Single-cell RNA sequencing (scRNA-seq) provides unprecedented detail into complex cellular processes, with each experiment generating millions of reads that capture the transcriptional activity of millions of individual cells. This capability makes scRNA-seq powerful for studying complex systems, but also challenges researchers to translate the data into clear biological conclusions. To meet these analytical demands, robust computational tools have become essential for tasks such as identifying cell types, comparing conditions, correcting for batch effects, and distinguishing genuine biology from technical noise. While early work often depended on custom code, the field now benefits from widely used frameworks and specialized packages that provide standardized workflows. This article reviews several influential platforms and highlights the capabilities and advances of each one.

Seurat
Early scRNA-seq studies provided comprehensive gene expression profiles but lost information about the location of cells in tissues, since dissociation removed them from their native environment. Other methods, such as in situ hybridization or immunohistochemistry, preserved spatial context but could only track a few genes at once, thereby limiting discovery. To address this gap, Rahul Satija, working with Aviv Regev at the Broad Institute, developed Seurat, which integrates transcriptomic signatures with reference maps of landmark genes to infer each cell’s spatial origin.¹ Its name pays homage to Georges Seurat, whose pointillist paintings resemble the way individual transcript measurements combine into cellular patterns.

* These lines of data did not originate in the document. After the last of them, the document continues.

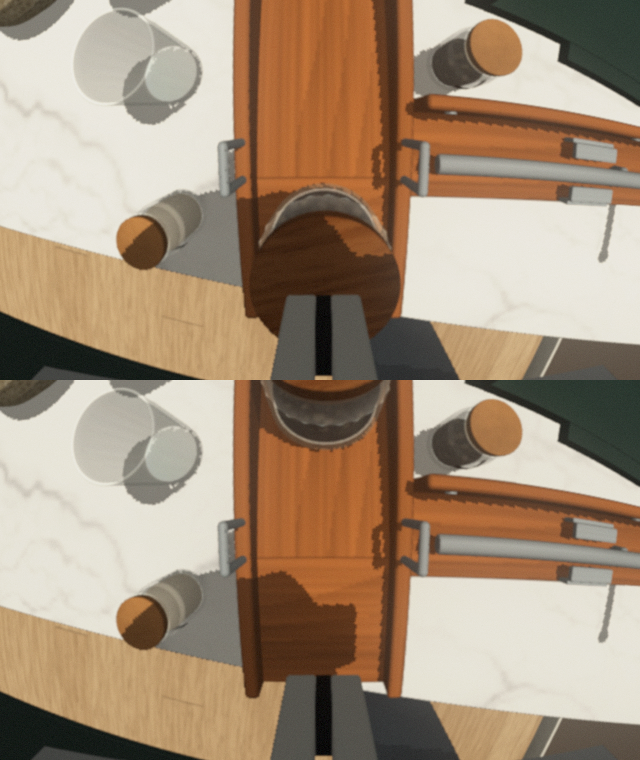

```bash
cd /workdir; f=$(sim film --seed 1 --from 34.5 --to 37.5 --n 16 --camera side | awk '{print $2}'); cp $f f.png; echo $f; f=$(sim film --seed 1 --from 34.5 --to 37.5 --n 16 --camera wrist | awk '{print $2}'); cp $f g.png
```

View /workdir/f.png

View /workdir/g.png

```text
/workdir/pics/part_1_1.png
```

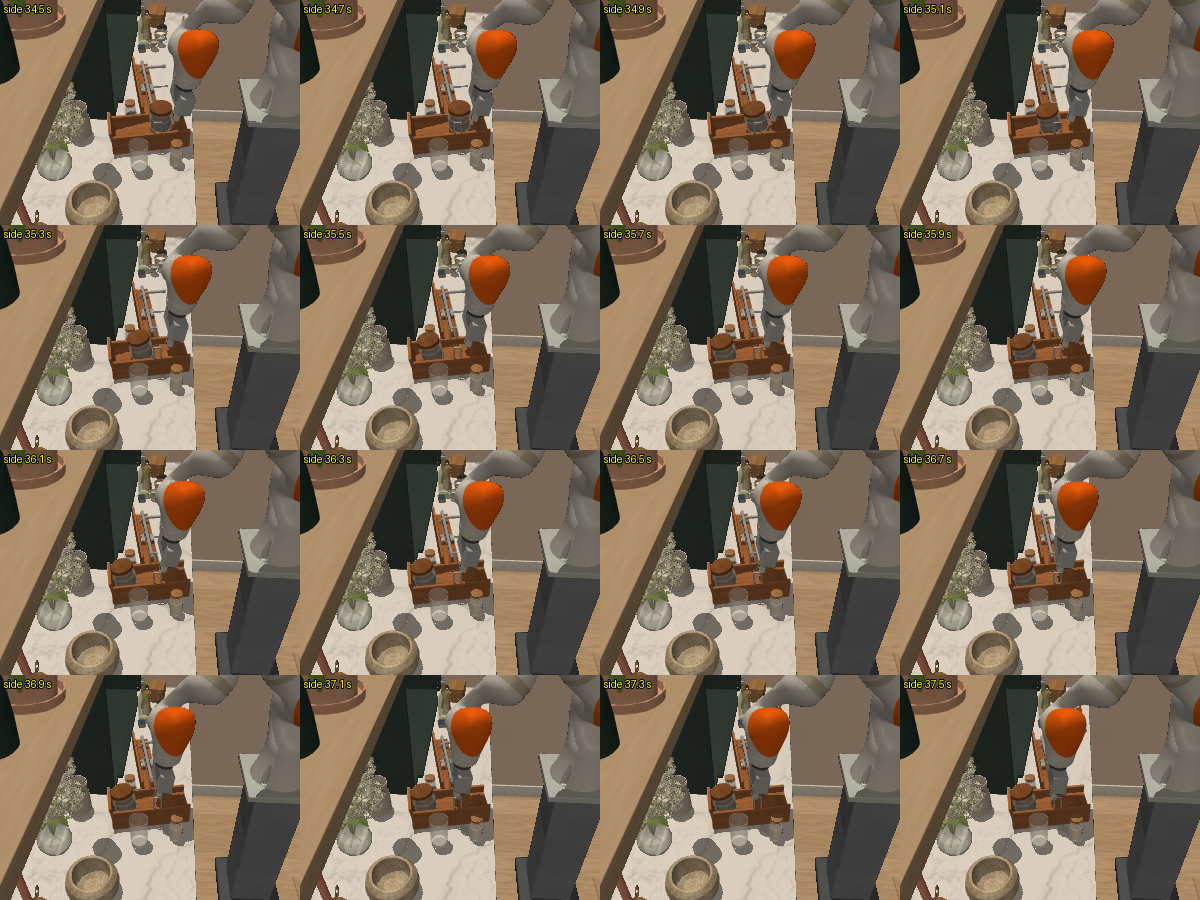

Since its release in 2015, Seurat has become one of the most widely recognized toolkits for scRNA-seq analysis. It has grown into a versatile platform that supports core workflows such as quality control, clustering, dimensional reduction, and marker identification, and it enables integration across datasets, technologies, and even species. Along with transcriptomics, Seurat also supports multimodal profiling by combining RNA with chromatin accessibility, protein, or perturbation data.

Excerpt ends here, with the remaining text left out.